11142015Sat
Last updateFri, 13 Nov 2015 5pm

Everyone has a hurricane story. This one’s about getting your work done with a scared/wise young gelding 

Destructive storms of the past were a main topic of intent tales both before and after Hurricane Patricia’s arrival last Friday. 

A close Mexican friend reminded me of the wind-whipped storm that had hit mountains overlooking his local fields and pastures.  There I had kept a small herd of stock in exchange for helping him with planting and harvesting.  Mexico was an agricultural economy then.  Livestock possessed critical value.   

After a taste of rough preliminary winds that long-past rainy season, Guicho Padilla helped me get ready to look for some missing animals.  We hoped rainstorms wouldn’t block my search for run-away stock – some round-up steers, some dry milk cows, plus his dappled stallion.  I was missing two geldings and a young bull. 

Fences were down, the trail nearly washed away by heavy mountain run-off as Guicho wished me “buena suerte”.  Tracks were barely discernible, but good enough.  I was aboard a young gray gelding called Alacran Dos.  He was still spooky.  But like his mother, he was had stamina.  No ride was too rough or too long.   Yet much of the world still made him jumpy.  
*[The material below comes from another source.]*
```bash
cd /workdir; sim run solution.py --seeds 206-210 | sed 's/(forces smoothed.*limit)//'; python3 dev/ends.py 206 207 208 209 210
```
The soil up where my friends and I did much of our work was mostly clay, slippery as a ski slope in heavy storms.  My mount was jumpy as we ran into a protril (colt pasture) that the early storm had worked over.  It was partly a jungle of tall wild weeds and brush.  The  barbed wire fencing was sagging, the posts loose.  Squinting at the sky, I said aloud, “The stock first, fixing this mess afterwards.”